À partir du 1er septembre 2026, toute nouvelle inscription sur les réseaux sociaux sera soumise à une vérification d’âge. Les comptes déjà existants bénéficieront d’une période de transition de quatre mois, jusqu’au 1er janvier 2027.
« Tous les Français devront prouver leur âge pendant cette période. Si vous avez moins de 15 ans, votre compte sera fermé », a déclaré la ministre déléguée au Numérique, Anne Le Hénanff.
Contrairement à ce que l’on pourrait penser, la loi ne prévoit aucune sanction contre les enfants ou leurs parents. La responsabilité incombera aux plateformes, qui devront mettre en place des systèmes fiables de vérification d’âge. Des outils comme France Identité ou d’autres solutions numériques sont envisagés pour confirmer l’âge des utilisateurs tout en limitant les risques de fraude.
Les réseaux sociaux concernés
Les principaux réseaux sociaux seront directement concernés par cette nouvelle réglementation.
Certaines plateformes bénéficieront toutefois d’un régime particulier. Sur YouTube, par exemple, le simple visionnage de vidéos restera accessible, tandis que les fonctionnalités sociales, comme les commentaires ou le partage de contenus, nécessiteront une vérification d’âge.
Même logique pour WhatsApp : la messagerie ne sera pas concernée, mais les fonctionnalités assimilées à un réseau social pourraient l’être.
Les encyclopédies en ligne et les plateformes éducatives resteront, quant à elles, accessibles.
Les téléphones bientôt interdits aussi au lycée
Le texte ne s’arrête pas aux réseaux sociaux. Il prévoit également d’étendre l’interdiction du téléphone portable aux lycées, alors que cette mesure est déjà appliquée dans les écoles primaires et les collèges. Des exceptions pourront toutefois être prévues par les règlements intérieurs des établissements.
Si le gouvernement présente cette réforme comme une mesure destinée à protéger la santé mentale des jeunes face aux effets des réseaux sociaux, plusieurs élus dénoncent une loi difficile à appliquer.

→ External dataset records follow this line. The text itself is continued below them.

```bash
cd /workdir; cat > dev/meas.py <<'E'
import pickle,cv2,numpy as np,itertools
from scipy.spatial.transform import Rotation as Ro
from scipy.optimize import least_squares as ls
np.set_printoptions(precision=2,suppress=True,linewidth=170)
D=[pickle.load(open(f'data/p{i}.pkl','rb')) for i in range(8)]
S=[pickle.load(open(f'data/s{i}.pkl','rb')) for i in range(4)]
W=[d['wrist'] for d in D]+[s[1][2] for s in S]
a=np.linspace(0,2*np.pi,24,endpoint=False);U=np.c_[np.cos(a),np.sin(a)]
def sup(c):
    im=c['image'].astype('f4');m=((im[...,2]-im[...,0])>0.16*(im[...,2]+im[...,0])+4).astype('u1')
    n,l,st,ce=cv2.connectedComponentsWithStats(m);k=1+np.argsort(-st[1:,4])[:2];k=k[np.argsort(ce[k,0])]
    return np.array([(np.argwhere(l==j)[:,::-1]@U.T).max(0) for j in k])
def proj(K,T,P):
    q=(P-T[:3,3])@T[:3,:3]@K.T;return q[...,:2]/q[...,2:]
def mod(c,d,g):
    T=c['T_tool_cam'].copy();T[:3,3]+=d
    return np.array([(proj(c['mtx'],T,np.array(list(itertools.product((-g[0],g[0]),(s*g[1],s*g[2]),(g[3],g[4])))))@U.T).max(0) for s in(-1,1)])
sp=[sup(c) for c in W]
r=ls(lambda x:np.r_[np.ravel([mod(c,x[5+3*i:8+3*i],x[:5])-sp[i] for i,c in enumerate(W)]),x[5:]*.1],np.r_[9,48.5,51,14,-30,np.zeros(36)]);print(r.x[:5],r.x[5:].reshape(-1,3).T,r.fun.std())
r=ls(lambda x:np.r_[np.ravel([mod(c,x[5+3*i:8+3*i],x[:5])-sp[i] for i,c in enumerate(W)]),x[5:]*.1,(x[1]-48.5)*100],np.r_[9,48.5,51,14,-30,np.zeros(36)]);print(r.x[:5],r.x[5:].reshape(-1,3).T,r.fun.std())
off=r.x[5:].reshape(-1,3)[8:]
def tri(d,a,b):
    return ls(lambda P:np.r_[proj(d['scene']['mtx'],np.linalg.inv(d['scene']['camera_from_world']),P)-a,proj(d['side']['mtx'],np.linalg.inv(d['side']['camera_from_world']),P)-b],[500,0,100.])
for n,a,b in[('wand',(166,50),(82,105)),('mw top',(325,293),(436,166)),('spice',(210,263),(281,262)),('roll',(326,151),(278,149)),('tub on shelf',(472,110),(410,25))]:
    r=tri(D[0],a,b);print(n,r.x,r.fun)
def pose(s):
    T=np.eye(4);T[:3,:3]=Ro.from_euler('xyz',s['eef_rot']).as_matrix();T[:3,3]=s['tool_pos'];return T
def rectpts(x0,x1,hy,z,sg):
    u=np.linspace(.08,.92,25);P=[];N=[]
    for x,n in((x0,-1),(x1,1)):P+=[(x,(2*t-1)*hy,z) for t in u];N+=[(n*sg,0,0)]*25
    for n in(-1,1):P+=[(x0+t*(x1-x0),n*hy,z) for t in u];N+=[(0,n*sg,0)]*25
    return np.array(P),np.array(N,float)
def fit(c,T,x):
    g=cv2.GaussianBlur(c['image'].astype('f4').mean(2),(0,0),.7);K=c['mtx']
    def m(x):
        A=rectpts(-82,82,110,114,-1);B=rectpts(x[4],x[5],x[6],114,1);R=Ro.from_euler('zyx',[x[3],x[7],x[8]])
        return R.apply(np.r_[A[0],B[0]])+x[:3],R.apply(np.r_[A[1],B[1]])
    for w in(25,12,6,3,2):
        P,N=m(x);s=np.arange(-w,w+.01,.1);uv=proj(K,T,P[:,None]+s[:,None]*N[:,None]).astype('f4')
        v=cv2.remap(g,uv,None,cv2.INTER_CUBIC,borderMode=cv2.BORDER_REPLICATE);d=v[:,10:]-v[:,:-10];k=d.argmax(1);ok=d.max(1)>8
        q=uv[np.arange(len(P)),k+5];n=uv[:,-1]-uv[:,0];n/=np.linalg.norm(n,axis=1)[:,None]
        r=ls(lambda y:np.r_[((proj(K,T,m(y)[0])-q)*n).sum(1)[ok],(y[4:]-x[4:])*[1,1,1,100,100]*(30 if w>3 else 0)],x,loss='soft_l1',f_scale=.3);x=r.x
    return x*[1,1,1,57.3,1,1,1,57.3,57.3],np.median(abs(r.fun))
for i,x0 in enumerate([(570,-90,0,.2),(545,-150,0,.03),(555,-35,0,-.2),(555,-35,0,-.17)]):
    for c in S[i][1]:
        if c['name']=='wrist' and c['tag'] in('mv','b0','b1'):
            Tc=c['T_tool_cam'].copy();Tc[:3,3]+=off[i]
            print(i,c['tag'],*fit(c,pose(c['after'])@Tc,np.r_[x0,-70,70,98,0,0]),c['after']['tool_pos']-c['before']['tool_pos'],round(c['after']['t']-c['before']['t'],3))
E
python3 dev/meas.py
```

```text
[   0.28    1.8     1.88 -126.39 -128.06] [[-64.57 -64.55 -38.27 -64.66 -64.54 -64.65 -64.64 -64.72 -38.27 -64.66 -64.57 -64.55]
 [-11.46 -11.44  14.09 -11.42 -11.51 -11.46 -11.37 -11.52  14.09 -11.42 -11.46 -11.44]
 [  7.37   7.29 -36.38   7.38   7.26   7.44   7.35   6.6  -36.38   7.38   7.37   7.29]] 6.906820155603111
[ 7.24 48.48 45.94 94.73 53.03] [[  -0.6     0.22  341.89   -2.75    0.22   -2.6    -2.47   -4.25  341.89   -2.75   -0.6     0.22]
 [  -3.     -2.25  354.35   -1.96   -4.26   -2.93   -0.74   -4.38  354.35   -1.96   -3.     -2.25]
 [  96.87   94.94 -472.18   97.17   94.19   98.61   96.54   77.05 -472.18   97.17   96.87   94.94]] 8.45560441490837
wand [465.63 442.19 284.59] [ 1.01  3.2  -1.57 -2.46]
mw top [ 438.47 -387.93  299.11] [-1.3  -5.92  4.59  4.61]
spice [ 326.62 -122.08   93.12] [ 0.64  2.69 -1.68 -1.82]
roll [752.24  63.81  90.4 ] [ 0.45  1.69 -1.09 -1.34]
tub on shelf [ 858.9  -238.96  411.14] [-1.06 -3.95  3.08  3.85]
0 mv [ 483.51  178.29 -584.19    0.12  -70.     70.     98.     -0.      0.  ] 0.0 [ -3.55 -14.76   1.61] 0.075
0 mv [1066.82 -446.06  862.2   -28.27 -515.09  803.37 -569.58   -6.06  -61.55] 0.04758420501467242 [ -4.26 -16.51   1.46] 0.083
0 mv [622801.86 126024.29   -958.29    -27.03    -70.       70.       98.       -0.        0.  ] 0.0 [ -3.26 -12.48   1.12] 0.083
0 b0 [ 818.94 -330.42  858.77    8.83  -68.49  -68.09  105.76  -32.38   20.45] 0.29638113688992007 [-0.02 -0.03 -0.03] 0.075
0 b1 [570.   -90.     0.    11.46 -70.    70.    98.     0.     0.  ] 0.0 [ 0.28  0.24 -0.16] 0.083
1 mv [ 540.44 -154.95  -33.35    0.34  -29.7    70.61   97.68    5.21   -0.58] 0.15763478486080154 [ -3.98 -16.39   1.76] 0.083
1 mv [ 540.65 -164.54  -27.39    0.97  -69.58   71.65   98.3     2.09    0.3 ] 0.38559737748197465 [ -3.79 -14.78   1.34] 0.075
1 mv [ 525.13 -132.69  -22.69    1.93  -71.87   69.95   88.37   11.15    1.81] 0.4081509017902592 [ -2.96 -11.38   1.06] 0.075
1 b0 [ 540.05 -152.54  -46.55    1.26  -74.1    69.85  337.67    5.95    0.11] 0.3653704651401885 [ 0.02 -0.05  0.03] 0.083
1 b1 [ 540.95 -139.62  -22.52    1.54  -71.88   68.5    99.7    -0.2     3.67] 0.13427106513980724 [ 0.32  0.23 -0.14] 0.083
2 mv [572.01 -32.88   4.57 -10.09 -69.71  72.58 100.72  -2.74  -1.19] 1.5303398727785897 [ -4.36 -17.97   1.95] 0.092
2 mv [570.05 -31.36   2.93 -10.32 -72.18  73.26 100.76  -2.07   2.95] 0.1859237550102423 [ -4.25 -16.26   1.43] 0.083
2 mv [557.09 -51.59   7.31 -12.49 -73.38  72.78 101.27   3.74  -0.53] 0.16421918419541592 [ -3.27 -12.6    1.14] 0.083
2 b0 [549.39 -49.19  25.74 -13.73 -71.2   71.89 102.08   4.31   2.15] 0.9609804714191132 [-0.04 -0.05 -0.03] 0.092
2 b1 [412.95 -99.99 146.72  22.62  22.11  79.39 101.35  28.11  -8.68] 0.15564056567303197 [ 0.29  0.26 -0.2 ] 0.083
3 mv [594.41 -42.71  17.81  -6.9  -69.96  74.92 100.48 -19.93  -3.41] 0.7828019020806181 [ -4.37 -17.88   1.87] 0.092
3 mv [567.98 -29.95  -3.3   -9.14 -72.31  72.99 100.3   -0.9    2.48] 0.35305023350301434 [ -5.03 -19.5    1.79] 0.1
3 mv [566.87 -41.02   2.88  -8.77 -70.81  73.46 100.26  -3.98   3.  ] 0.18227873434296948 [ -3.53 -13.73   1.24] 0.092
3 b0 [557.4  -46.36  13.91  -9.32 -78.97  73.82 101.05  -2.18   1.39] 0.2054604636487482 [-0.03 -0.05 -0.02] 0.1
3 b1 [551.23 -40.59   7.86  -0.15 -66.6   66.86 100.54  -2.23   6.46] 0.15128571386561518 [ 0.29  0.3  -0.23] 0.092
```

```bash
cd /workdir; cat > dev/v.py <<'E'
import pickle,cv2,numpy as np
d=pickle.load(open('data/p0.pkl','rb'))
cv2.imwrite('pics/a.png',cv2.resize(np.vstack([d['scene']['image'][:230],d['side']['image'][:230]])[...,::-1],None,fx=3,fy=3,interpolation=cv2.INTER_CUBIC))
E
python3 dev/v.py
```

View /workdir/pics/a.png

Les groupes écologistes et La France insoumise estiment que la vérification d’âge pourrait conduire à une généralisation des contrôles d’identité sur Internet et poser d’importants problèmes de protection des données personnelles.
Les députés socialistes ont, de leur côté, annoncé leur intention de saisir le Conseil constitutionnel, estimant que le texte pourrait porter atteinte à la liberté d’information et d’expression des mineurs.
La France ouvre la voie en Europe
Avec cette réforme, la France devient le premier pays européen à fixer un âge minimum de 15 ans pour accéder aux réseaux sociaux.
Cette initiative pourrait inspirer d’autres États membres. La Commission européenne travaille déjà sur un système d’accès progressif des mineurs aux plateformes numériques, tout en laissant chaque pays libre d’adopter une limite d’âge supérieure aux 13 ans actuellement recommandés.
Présentée par le président Emmanuel Macron comme une « avancée majeure », cette loi pourrait également contraindre les plateformes numériques et les annonceurs à revoir leurs stratégies destinées aux adolescents. Son entrée en vigueur dépendra toutefois de la décision du Conseil constitutionnel et de la capacité des entreprises du numérique à déployer des dispositifs de vérification d’âge efficaces.